UNITED STATES DISTRICT COURT FOR THE DISTRICT OF COLUMBIA
CHILDREN’S HEALTH DEFENSE,
Plaintiff,
v. Case No. 1:23-cv-00431 (TNM)
CENTERS FOR DISEASE CONTROL AND PREVENTION,
Defendant.
MEMORANDUM ORDER
Children’s Health Defense (CHD) wants governmental safety-monitoring records for the
COVID-19 vaccine. So it sent Freedom of Information Act requests to two agencies—the Food
and Drug Administration and Centers for Disease Control and Prevention. The agencies largely
gave CHD what it wanted, except for 512 documents bearing the results of safety analyses
performed by FDA and related communications between FDA and CDC. Those documents,
which are responsive to both FOIA requests, are sitting in an FDA processing queue that has
ballooned because of an unprecedented discovery order from a federal court in Texas.
CHD sued both agencies to speed things up. But FDA obtained a stay in its litigation
with CHD, citing exceptional circumstances and due diligence. See Order at 9, Child.’s Health
Def. v. FDA (CHD I), No. 23-cv-220 (RDM) (D.D.C. Jan. 12, 2024), ECF No. 25. FDA got a
stay in another case involving substantially similar documents. See Orders, Informed Consent
Action Network v. FDA (Informed Consent I), No. 23-cv-219 (RBW) (D.D.C.), ECF Nos. 27 &
29. Now CDC—through its parent agency, the U.S. Department of Health and Human
Services—seeks similar treatment for these same documents. In an exercise of its inherent power, the Court will grant a stay to preserve the integrity of the stay orders in CHD I and
Informed Consent I. CHD may not get fast-track treatment here after it and another plaintiff
were ordered to wait elsewhere.
I.
CHD sent two FOIA requests to CDC “seeking records in connection with the CDC’s
safety-monitoring of COVID-19 injections through the Vaccine Adverse Events Reporting
System (VAERS).” Compl. at 1, ECF No. 1. Frustrated with the pace and substance of CDC’s
responses, CHD sued to move things along. See id. The parties have hashed out most of their
differences, except for 512 potentially responsive records that CDC sent to FDA for
consultation. 1 See HHS Mot. for Partial Stay at 10, 2 ECF No. 20. When FDA received the
records, it placed them in a first-in, first-out processing queue at the Access Litigation and
Freedom of Information Branch within FDA’s Center for Biologics Evaluation and Research.

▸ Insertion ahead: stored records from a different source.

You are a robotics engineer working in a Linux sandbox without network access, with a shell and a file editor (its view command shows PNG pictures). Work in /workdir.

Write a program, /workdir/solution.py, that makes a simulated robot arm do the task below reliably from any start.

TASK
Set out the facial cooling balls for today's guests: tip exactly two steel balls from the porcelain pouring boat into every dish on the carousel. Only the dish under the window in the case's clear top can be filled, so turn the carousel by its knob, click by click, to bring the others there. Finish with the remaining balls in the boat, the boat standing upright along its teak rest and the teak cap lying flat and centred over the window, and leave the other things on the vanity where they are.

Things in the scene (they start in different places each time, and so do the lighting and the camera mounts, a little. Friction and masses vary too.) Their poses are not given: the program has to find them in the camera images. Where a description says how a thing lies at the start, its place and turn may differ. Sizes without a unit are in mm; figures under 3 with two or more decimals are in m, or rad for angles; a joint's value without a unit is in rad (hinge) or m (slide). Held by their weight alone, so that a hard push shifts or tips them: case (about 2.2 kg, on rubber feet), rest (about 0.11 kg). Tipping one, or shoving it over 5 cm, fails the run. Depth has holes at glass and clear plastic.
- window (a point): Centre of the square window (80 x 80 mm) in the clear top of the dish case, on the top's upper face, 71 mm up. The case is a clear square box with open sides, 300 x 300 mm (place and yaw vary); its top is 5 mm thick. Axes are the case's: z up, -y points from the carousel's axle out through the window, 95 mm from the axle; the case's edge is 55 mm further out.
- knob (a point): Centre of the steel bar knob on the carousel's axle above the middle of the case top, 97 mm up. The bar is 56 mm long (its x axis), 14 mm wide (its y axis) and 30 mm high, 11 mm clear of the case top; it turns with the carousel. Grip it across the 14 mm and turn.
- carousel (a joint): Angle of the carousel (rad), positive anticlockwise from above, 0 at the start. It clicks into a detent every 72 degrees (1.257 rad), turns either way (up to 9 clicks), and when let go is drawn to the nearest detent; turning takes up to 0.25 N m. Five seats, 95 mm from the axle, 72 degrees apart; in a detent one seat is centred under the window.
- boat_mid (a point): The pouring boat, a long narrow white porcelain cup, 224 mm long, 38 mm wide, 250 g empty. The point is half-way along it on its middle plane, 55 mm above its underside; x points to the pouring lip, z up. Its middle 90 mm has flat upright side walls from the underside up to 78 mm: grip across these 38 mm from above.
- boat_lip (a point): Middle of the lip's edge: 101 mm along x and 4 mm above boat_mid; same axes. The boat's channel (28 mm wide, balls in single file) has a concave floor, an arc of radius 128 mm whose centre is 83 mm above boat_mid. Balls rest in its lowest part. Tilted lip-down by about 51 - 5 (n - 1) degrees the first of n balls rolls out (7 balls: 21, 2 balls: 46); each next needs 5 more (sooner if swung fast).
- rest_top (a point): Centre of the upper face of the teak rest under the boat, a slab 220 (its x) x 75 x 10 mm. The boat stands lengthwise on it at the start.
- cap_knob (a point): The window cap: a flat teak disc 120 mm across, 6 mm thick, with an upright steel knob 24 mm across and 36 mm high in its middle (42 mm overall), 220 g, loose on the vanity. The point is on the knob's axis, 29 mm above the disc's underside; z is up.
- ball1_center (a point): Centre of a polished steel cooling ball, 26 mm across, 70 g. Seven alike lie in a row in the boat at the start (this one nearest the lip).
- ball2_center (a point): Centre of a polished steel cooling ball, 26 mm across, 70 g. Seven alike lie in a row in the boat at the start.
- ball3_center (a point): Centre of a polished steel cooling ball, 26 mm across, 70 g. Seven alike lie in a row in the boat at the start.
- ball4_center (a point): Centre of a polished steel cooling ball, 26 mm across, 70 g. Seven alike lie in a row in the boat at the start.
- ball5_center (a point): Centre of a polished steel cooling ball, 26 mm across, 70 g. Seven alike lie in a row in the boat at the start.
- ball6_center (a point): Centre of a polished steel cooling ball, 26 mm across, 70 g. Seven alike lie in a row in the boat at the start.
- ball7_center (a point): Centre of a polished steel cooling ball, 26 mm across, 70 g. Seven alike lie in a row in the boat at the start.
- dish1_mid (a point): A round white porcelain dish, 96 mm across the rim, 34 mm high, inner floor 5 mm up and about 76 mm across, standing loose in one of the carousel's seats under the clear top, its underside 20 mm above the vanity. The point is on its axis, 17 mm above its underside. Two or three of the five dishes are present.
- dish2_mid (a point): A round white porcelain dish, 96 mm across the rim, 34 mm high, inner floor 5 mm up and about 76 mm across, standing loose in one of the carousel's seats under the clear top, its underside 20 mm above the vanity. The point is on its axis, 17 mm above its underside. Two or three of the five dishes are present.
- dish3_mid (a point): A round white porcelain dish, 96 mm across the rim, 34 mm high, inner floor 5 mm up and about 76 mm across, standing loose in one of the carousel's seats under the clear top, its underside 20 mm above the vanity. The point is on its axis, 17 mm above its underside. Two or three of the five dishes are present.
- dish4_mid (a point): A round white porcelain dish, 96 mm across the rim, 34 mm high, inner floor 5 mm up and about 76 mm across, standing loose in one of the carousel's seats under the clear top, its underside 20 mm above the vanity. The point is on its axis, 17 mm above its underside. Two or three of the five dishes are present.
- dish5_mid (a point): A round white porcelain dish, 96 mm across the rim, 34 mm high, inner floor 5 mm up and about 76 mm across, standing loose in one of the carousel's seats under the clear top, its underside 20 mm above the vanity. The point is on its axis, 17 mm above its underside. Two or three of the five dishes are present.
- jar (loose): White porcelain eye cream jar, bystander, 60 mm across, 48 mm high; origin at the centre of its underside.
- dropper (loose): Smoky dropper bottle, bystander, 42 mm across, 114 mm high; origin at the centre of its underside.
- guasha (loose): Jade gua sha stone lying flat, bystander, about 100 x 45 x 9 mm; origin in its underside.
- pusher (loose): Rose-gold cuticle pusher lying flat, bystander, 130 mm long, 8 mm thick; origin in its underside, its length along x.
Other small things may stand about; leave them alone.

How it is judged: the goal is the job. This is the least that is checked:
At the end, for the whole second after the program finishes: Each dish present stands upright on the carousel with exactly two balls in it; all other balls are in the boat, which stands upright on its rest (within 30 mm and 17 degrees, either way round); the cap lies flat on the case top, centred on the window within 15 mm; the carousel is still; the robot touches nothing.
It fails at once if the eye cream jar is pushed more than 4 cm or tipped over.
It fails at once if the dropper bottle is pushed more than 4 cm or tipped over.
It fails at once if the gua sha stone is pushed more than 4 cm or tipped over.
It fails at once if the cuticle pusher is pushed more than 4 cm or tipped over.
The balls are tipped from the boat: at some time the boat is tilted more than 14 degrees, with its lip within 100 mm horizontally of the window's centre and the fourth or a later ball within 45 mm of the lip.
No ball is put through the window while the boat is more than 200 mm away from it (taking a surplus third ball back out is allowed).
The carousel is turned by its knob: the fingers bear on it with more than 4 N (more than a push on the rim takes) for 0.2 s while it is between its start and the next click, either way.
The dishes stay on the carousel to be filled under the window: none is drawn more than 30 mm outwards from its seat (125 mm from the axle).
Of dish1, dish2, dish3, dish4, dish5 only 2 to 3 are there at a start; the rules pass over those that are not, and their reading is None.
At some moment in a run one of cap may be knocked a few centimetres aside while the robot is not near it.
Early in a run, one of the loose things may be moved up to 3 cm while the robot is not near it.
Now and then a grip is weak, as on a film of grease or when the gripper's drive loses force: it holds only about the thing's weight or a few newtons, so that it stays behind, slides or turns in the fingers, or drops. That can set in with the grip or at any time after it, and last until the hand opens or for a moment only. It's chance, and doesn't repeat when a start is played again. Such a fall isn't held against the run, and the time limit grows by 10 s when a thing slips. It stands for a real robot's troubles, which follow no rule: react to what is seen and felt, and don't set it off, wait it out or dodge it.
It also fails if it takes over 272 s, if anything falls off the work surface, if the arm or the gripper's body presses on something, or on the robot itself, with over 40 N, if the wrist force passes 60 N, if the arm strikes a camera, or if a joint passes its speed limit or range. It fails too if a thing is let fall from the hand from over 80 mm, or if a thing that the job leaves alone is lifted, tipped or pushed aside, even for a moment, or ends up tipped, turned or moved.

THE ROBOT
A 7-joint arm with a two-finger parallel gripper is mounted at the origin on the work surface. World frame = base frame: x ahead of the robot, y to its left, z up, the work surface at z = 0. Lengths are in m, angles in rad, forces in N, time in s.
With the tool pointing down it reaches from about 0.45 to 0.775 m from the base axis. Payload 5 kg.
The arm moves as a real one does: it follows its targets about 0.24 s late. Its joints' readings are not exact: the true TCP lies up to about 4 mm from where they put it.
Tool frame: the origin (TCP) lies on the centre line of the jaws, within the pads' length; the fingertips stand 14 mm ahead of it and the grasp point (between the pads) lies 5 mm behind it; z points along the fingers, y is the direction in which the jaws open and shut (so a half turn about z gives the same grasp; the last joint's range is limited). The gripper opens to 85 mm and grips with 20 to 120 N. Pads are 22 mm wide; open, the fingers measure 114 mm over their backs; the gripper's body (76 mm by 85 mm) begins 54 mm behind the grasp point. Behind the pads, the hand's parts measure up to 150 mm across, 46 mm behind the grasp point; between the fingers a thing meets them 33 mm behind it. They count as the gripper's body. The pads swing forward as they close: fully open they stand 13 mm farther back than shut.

See id. at 6. The agency slotted the documents into this queue last August, and they have been
sitting there ever since behind hundreds of other, earlier-submitted FOIA requests. See Burk
Decl. ¶¶ 32, 35, ECF No. 20-1.
These documents matter to CHD. It wants CDC and FDA records on data mining
analyses that trace links between certain “safety signals” and the COVID-19 vaccine. Pl.’s
Opp’n at 12, ECF No. 24. CDC performed its analysis using a proportional reporting ratio
(PRR) methodology. See Burk Decl. ¶ 33. And FDA used an empirical Bayesian (EB)
methodology. See id. CHD’s FOIA request to CDC seeks information and communication
1 CHD also appears unsatisfied with the CDC’s searches and the extent of their redactions. See HHS Mot. at 10–11; Joint Status Report ¶¶ 3, 9, 10, ECF No. 17. But these issues are for another day. 2 The Court’s page citations refer to the pagination automatically generated by CM/ECF. 2 about both forms of analysis. See Compl. ¶ 17. It specifically asks for “[r]ecords of all
communication about PRR results and all follow-up investigation done . . . within CDC, and all
communications about these matters between CDC and FDA.” Id. And it more broadly requests
“[r]ecords of all communications discussing, referencing, or mentioning Proportional Reporting
Ratio, PRR (or PRRs), safety signals (or signals), signal detection, or data mining, . . . within
CDC and between CDC and FDA.” Id.
The 512 documents could be responsive to CHD’s requests. According to a senior FDA
official, they contain “FDA’s EB analyses that FDA shared with CDC, including copies of
FDA’s EB analyses, along with communications between FDA and CDC about the results of
those analyses.” Burk Decl. ¶ 33. Though CDC possessed these records, they originated from
FDA. So rather than reviewing and producing the records itself, CDC referred the records to
FDA for a consultation. This allows FDA to review the documents (redacting and flagging them
for withholding as necessary) before CDC produces them. See id. ¶ 32.
But the consultation process hit a snag when a federal court in Texas ordered the FDA to
process 5.7 million pages of COVID-19 vaccine records in a compressed timeframe. See Order
at 3, Pub. Health & Med. Pros. for Transparency v. FDA (PHMPT I), No. 4:21-cv-1058 (MTP)
(N.D. Tex.), ECF No. 35; Order at 1, Pub. Health & Med. Pros. for Transparency v. FDA
(PHMPT II), No. 4:22-cv-0915 (MTP) (N.D. Tex.), ECF No. 38. Last fall, FDA completed its
production obligations in PHMPT I. See Burk Decl. ¶ 22. But the agency’s production efforts in
PHMPT II have only just begun. It must process roughly 4.5 million records at a minimum rate
of 180,00 pages per month until June 2025. See id. ¶ 24.
The processing burden created by the PHMPT litigation is—without dispute—“many
orders of magnitude greater than anything any agency has ever encountered in a FOIA order.”
3 Id. ¶ 25. FDA responded by “implement[ing] sweeping organizational and work process
changes.” Id. ¶ 23. It assigned nine full-time employees to PHMPT processing and hired nine
full-time contractors (and one part-time contractor) to aid in the effort. Id. It also hired six new
full-time employees since the PHMPT orders came down, although it will take several months of
training for the new hires to become maximally efficient. Id. ¶¶ 25, 27. Because of the intense
production schedule in the PHMPT litigation, FDA has only been able to spare a “handful of
staff” for the rest of the FOIA requests—including the requests here. Id. ¶ 25.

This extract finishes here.